An Australian in the United States is branded on the tongue. The moment you speak, the accent reveals all. They know you’re not from around here.
In previous decades, the question was usually whether you were English or Irish. As a bloke in Maryland joked the other day, taking me for a Pom: ‘We Americans think you people speak our language real good.’
On the accent front, I report progress. These days, Australia is often the first guess, so there’s a fraction more recognition of the land of Oz. And this time I haven’t once had the comic confusion over Austria or Australia.
Another difference flowing from the branded-on-the-tongue moment has been noticeable during our six weeks in Washington, New York and up the East Coast.
During previous visits—under Reagan, Clinton and Obama—being heard as not from ’round here never once triggered a question about what the outsider thought of the US president. The US is a world confidently unto itself, so in the past there was only mild interest in views about America. But the personality of the president never used to come up. It does now.
Grappling with the meaning of Donald Trump has trumped questions about kangaroos and what season it is in Oz. That’s why it was no surprise to see a glum Malcolm Turnbull as one of the faces on the cover of Foreign Affairs magazine’s September/October edition reporting on how allies are responding to Trump: ‘The view from abroad’.
My random sampling finds that the viewers within America are just as mystified. Lots of people around here are pondering what it is they’re seeing in the White House. Some are amazed and scared and outraged. Some, though, love what they see: The Donald ‘flipping the bird’ at the system via tirades and tantrums as the Twittering, Trump-eting troll-in-chief.
The lore and the laughs of the travelling correspondent game decree that a hack arriving in country afresh should make all grand pronouncements within weeks of landing. After that, the gradual growth of understanding and accumulation of facts tend to hamper the sweeping assertions. Sending a letter after six weeks means I’m just covered by the impressions/pronouncements rule. My conclusions:
- Despite or because of all its moving parts, the US system is working well in dealing with the Trump pressure test.
- US economic indicators are really starting to glow after eight slow years; the engine is pumping.
- Americans are as positive as ever about themselves and their country. This is a nation of gusto, from its arguments to its eats. For gastronomic gusto, order the Texas ribs anywhere, but go to Maryland for the crab cakes. For a good argument about anything, just find a New Yorker.
- If Trump doesn’t eat himself to a heart attack with all those extra helpings of dessert, he’s got every chance—based on the economy and the way America usually treats sitting presidents—of getting a second term. To be rejected by two-thirds of Americans and embraced by one-third could be enough—he’s done it once.
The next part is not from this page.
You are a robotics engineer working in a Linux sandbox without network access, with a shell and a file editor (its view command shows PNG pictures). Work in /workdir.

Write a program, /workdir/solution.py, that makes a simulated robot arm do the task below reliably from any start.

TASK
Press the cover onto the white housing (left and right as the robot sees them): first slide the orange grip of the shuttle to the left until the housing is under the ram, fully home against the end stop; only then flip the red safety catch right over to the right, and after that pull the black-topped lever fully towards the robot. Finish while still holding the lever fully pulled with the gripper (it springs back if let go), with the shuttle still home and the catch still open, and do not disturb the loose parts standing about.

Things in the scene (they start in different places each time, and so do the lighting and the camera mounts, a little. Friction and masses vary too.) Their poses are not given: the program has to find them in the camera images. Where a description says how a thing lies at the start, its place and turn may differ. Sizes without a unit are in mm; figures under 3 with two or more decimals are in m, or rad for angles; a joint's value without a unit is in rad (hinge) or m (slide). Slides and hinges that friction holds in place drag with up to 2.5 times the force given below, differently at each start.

On the system working as it should, one of the great pleasures of eating breakfast in America is still the chance to consume the New York Times, the Washington Post and the Wall Street Journal. For an old hack, this is bliss. After 45 years as a journo, I’ve a simple answer to that question about the books that most influenced my life: the newspapers.
The Donald is a magnificent challenge for American journos. The Times and the Post have been exemplary. New players like Politico are doing lots of lifting. Hard times demand hard news. Strange times can be strangely stimulating for hacks, and America is being well served by its hacks.
The crumbling foundations and facades of the media world may mean this is the last great newspaper war between the Times and the Post. But what a great and worthy war, fought for and with the best traditional weapons.
The Washington walk down Pennsylvania Avenue between the US Capitol building and the White House takes you past Newseum, a museum dedicated to the role of a free press in a democracy. Carved into the front wall, a couple of storeys high, are the words of one of the most profoundly revolutionary texts ever proclaimed by government: the US First Amendment, guaranteeing freedom of religion, speech, the press and assembly and the right to ‘petition’ or argue against your own government.
It’s emblematic of the afflictions of American newspapers that the Newseum is in financial trouble. The America of the First Amendment, though, is doing fine despite the Trump stress test.
On any given day, the Times or the Post can make you confident about both America and its journalism. Indeed, the Sunday New York Times shines as a weekly expression of the American experience; on a good weekend, make that the American civilisation in all its hues.
While the Post and Times are feeding on the richest of meat, the poor old Wall Street Journal is on a leash. Its owner, Rupert Murdoch, isn’t going to have his newspaper upset his regular telephone conversations with the US president.
The Post and the Times are living out the injunction of the playwright Arthur Miller: ‘A good newspaper, I suppose, is a nation talking to itself.’ The Journal is a good newspaper that won’t say ‘boo’ to the president. It’s much the same as Australia’s own policy on dealing with The Donald.